Moonshine160 · 13/06/2023 20:02

DS has just turned 9 months old. He’s been a bad sleeper since the 4 month regression. Whenever he wakes in the night (which is two hourly) he is always quickly fed back to sleep. Rocking/cuddling him doesn’t work and I get too tired to try for long lengths of time so I know that I’m not doing anything to help myself here but I’m just so exhausted. He will, however, be rocked to sleep for naps and bedtime by me.

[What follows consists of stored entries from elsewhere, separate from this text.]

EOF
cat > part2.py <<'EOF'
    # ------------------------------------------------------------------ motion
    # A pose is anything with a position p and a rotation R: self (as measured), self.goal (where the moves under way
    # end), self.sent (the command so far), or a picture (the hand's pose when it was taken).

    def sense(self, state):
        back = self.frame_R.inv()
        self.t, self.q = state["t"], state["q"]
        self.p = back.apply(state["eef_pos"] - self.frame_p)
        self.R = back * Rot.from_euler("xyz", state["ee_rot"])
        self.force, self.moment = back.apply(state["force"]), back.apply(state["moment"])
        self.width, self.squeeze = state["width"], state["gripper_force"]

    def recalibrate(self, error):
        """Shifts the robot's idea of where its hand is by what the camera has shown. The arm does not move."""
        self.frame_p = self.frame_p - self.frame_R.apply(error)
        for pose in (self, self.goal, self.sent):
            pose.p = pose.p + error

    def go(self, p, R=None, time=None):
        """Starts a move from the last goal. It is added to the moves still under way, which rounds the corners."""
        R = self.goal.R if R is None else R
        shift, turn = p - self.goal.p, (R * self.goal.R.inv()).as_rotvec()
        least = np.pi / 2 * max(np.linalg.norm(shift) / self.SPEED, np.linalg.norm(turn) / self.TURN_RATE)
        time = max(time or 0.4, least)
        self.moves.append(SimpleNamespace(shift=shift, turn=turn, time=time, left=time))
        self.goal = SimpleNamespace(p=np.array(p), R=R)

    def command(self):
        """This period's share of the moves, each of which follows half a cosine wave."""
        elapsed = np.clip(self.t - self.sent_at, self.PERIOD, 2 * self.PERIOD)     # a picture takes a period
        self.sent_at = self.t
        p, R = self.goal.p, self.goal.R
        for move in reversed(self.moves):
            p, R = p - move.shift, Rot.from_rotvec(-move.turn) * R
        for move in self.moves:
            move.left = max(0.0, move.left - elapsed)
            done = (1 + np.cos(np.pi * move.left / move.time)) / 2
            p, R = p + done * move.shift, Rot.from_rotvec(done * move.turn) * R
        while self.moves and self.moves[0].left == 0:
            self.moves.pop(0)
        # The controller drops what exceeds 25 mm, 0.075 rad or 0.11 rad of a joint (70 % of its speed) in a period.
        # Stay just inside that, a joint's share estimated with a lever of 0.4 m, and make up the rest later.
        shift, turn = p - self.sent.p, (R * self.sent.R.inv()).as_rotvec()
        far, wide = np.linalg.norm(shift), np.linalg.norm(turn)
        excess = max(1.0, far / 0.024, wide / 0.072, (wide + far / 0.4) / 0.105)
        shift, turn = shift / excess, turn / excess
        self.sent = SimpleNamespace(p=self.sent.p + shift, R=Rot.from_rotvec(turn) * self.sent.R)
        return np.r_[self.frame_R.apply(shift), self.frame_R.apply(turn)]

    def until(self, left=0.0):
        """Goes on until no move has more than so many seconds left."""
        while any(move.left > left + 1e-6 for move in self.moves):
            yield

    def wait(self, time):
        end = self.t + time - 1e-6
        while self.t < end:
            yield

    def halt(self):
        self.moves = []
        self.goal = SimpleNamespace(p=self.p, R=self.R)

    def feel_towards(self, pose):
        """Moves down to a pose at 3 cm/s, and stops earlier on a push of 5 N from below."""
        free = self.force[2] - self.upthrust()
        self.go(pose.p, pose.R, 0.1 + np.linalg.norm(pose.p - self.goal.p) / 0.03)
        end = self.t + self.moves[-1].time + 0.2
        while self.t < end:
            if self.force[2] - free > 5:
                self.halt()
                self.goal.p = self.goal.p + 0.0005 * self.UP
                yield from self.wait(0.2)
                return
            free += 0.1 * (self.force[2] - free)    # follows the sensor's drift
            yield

I am going back to work in 3 weeks and my hours include me working one evening per week when DH will have to put DS to bed, so for the last couple of weeks DH has tried to take over bedtime. The problem is is that he just won’t go to sleep for DH, even if I feed him at the start of the bedtime routine then hand him over to him. DH will try and rock him, cuddle him, sing, shh pat, lie beside his cot, but he will just scream until he eventually passes out in his arms but by that time it’s late and he’s overtired and then sleeps even worse. So more often than not I will intervene and just quickly feed him to sleep and he closes his eyes within seconds. He will take a bottle of expressed milk but only very reluctantly and only about 2oz but this doesn’t help him fall asleep either.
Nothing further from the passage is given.